I GET A LITTLE NERVOUS JUST LOOKING AT SOME BUSES. I WAS TOUGHT THAT A GROUND ALSO SERVES AS SHORT PROTECTION AND A NEUTRAL SERVED AS A RETURN FROM THE LOAD SIDE( OR RETURN FROM THE HOT)....AM I TOTALY OUT OF MY MIND???? ARE POINTS OF VIEW ARE WELCOME...
 
You are correct and your fellow employee's are wrong.

With this said, we need to go on and say often neutrals are tied to ground, but not always.

In day-in day-out world, I think that is the really important point...not all white "neutrals" are necessarily grounded and, therefore, may not necessarily be at the same potential as a green "gound" wire.

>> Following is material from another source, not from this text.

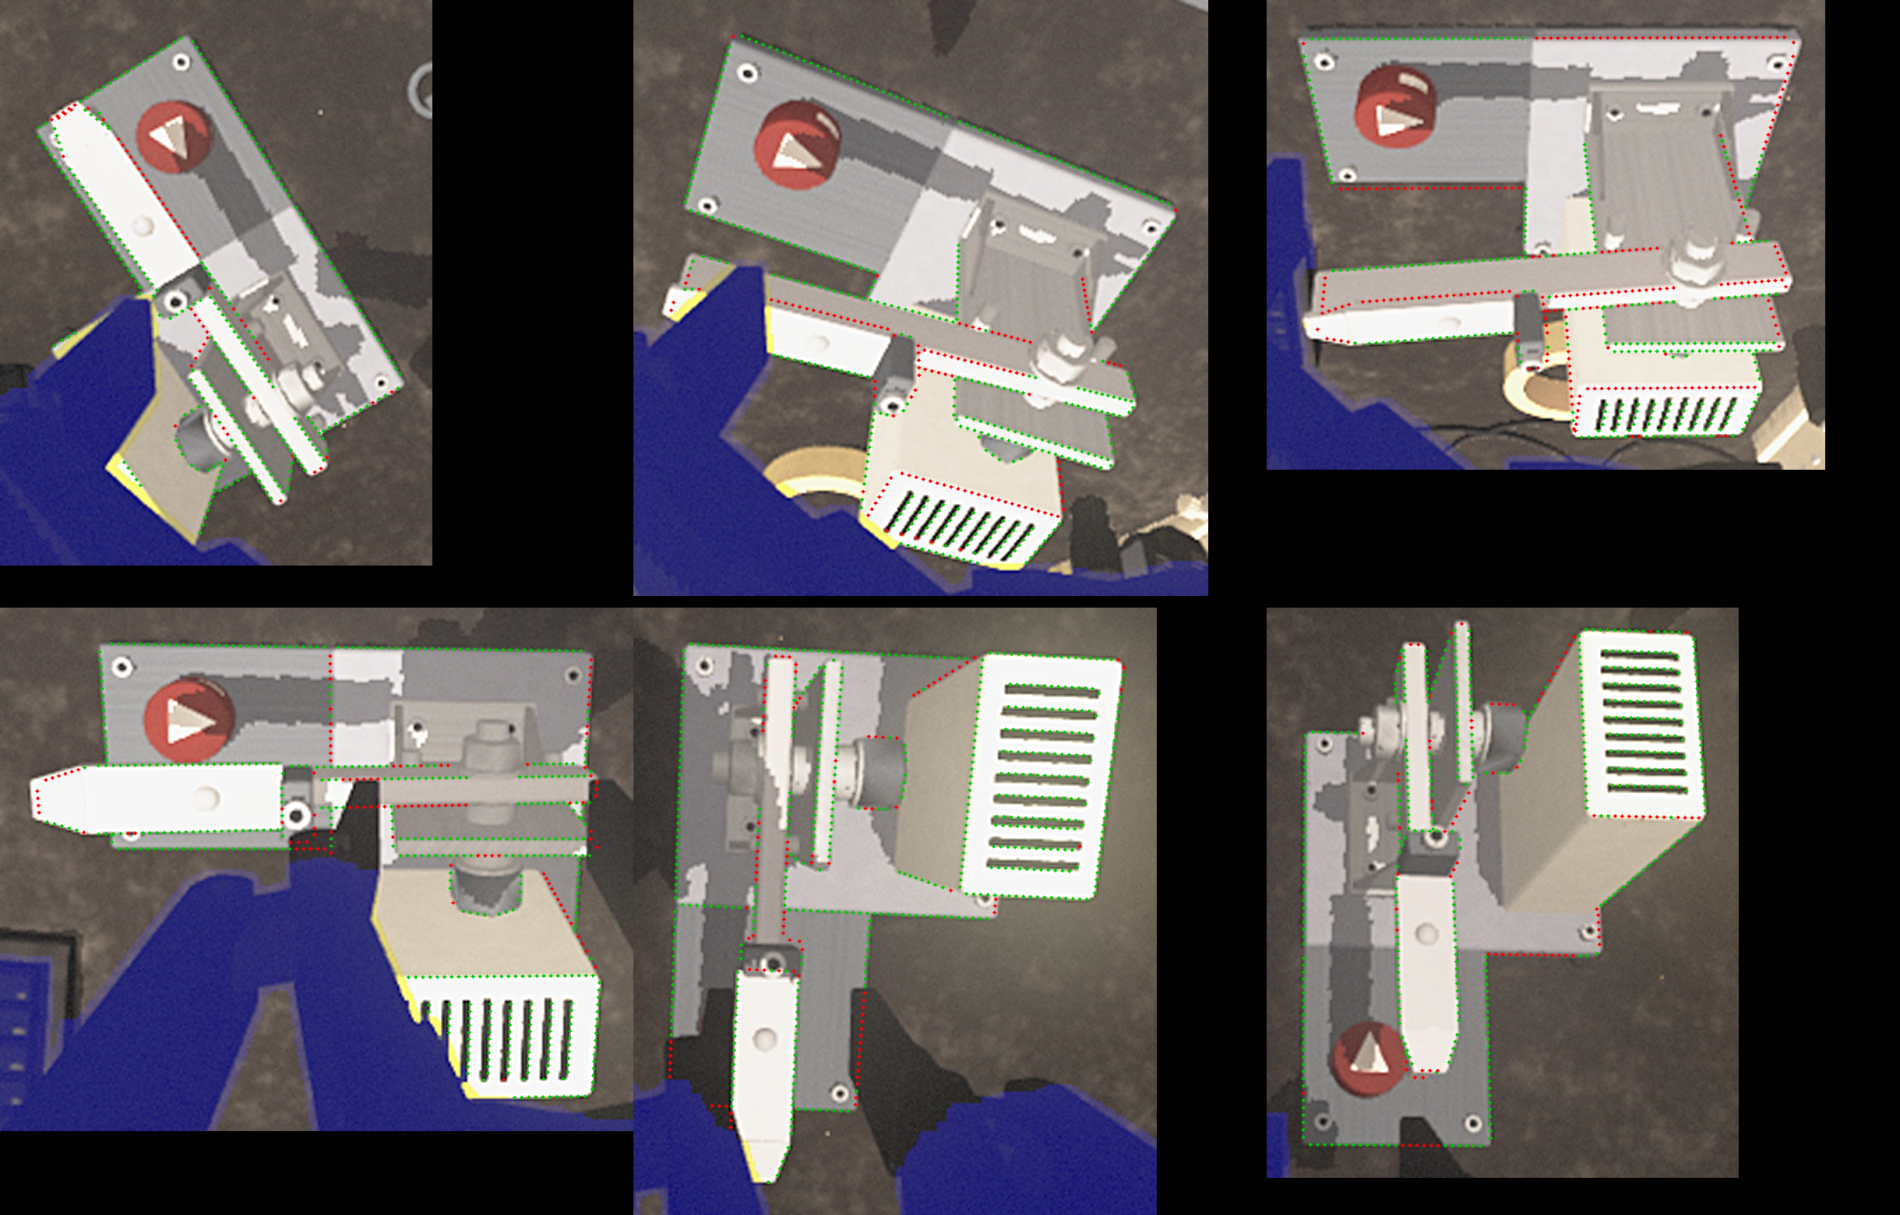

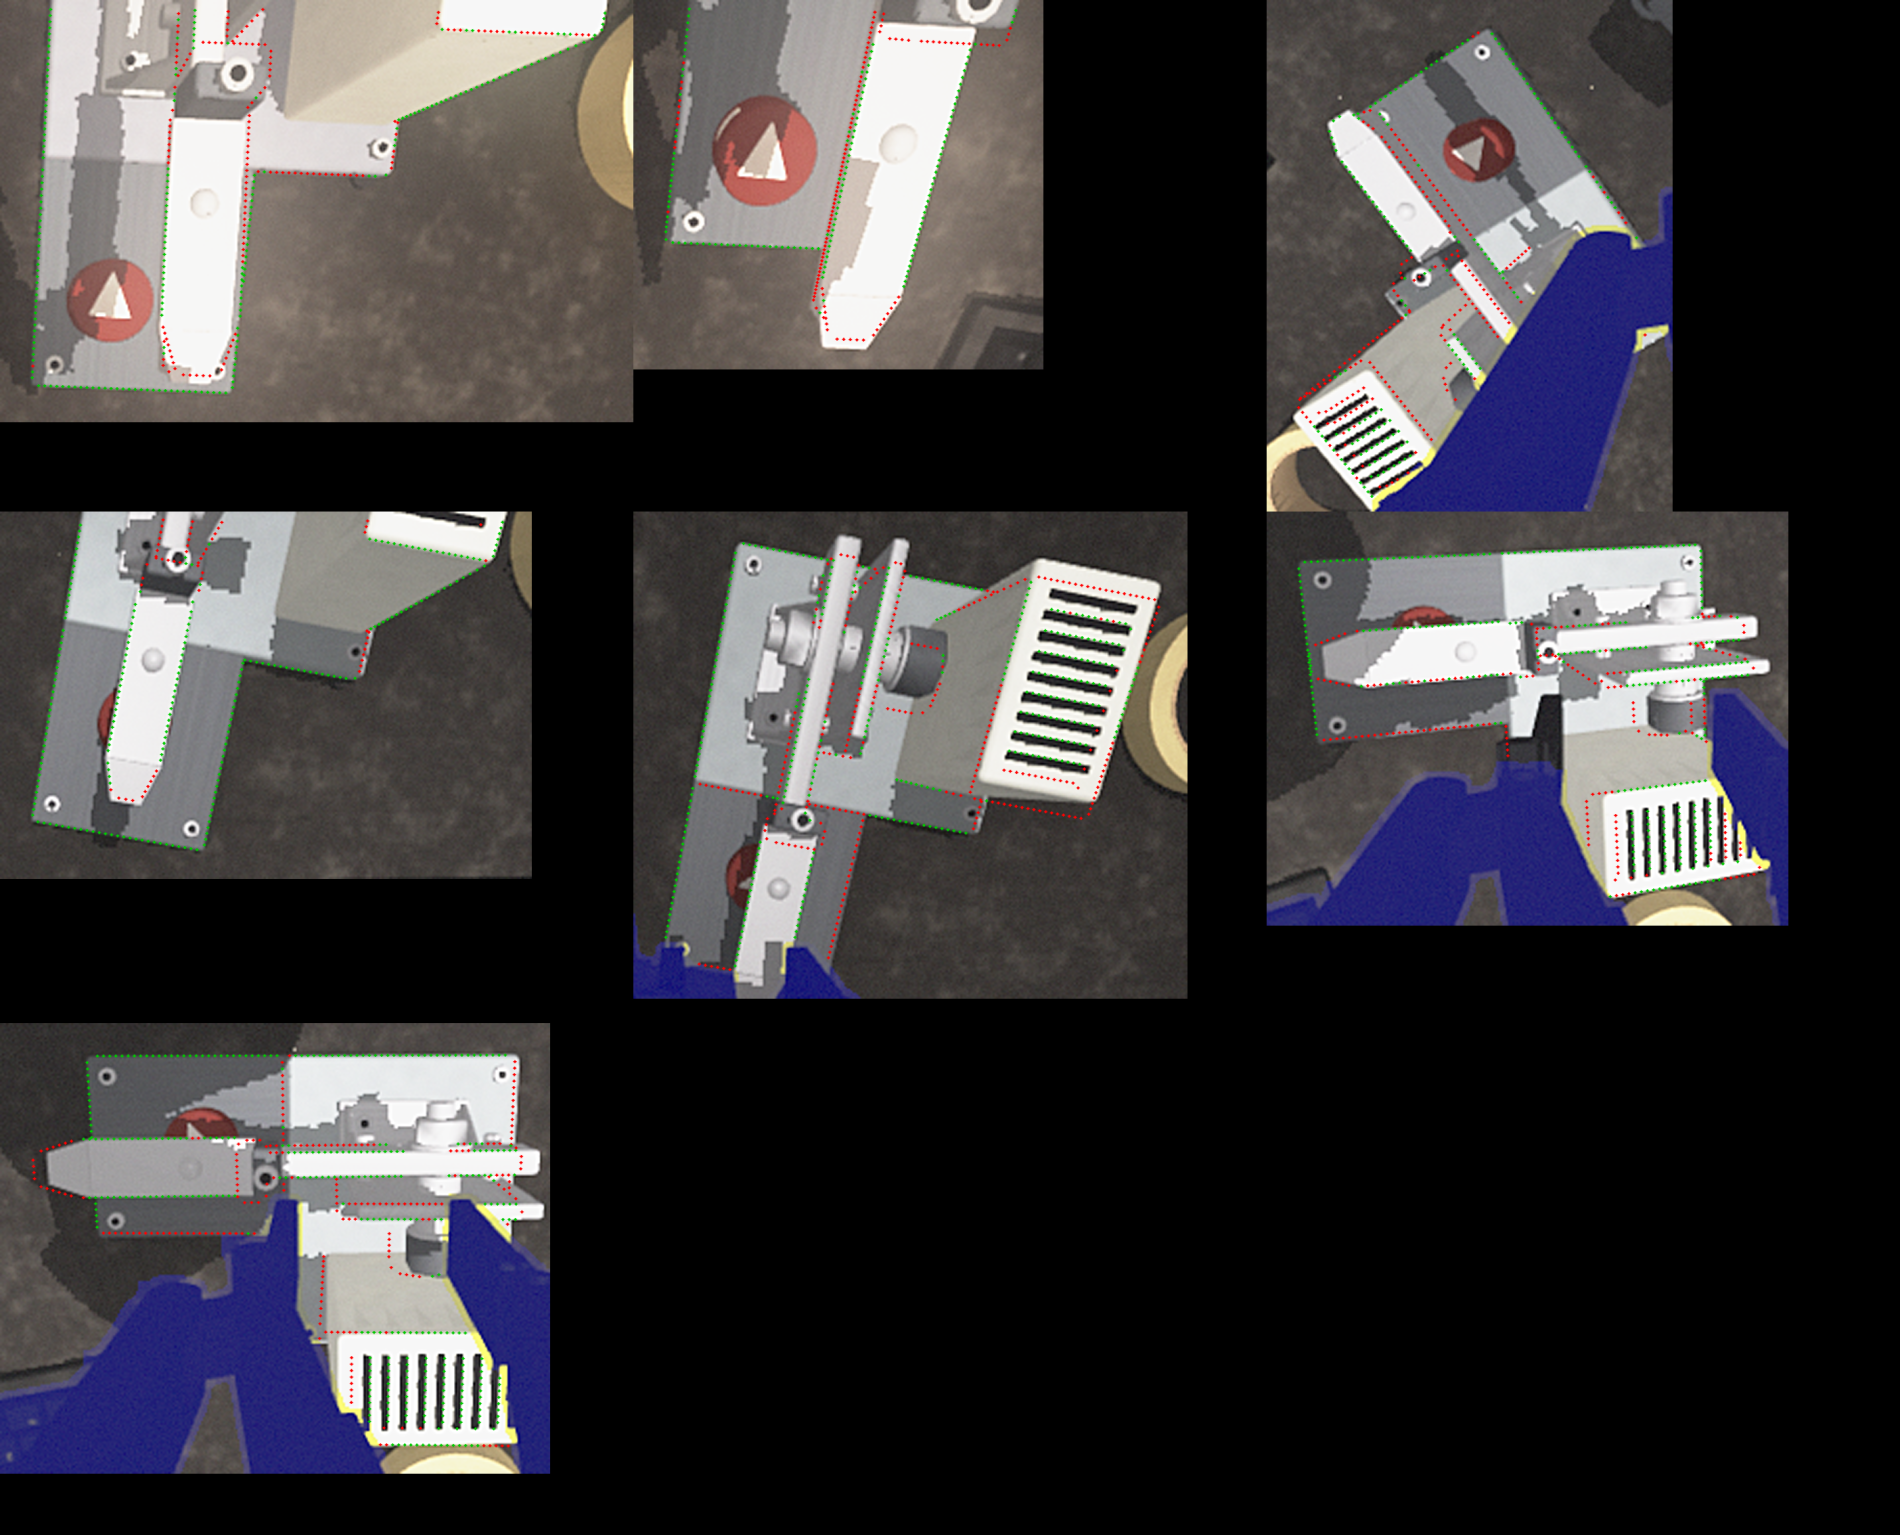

It is a normal practice to tie grounds and neutrals to the same bus bar and not one that should cause you concern.

I suspect others in this forum will be willing to give more technical whys and where-fors, but in short, don't start thinking of grounds and neutrals as the same...that's the kind of stuff that gets people killed!

Steve
 
A ground is absolutly not a nuetral!!

Your "ideas" are somewhat correct. A ground is just that, a ground.
A neutral (in the context you use) according to the NEC, is a grounded conductor, and a neutral.
A ground (in the context you use) according to the NEC, is the grounding conductor.


A grounding conductor is always a NON-CURRENT CARRYING conductor.(except in case of ground fault)
A grounded conductor is a grounded CURRENT CARRYING conductor.
A neutral conductor (whether grounded or not) carries the UNBALANCED current of the ungrounded conductors (hot wires)
Neutrals can be grounded conductors, and grounded conductors can be neutrals.
A neutral is not necessarily a grounded conductor.
A grounded conductor is not necessarily a neutral.


Grounding conductors and neutrals all tying into the same "buss bar" is common, that is how the neutral gets grounded. There should also be a large grounding conductor going to a copper rod in the ground or one of the other methods of grounding at these locations as well.

Your comment about positive and negative reference from ground are not correct. AC current is constantly alternating polarity, so there is no such thing as negative potential.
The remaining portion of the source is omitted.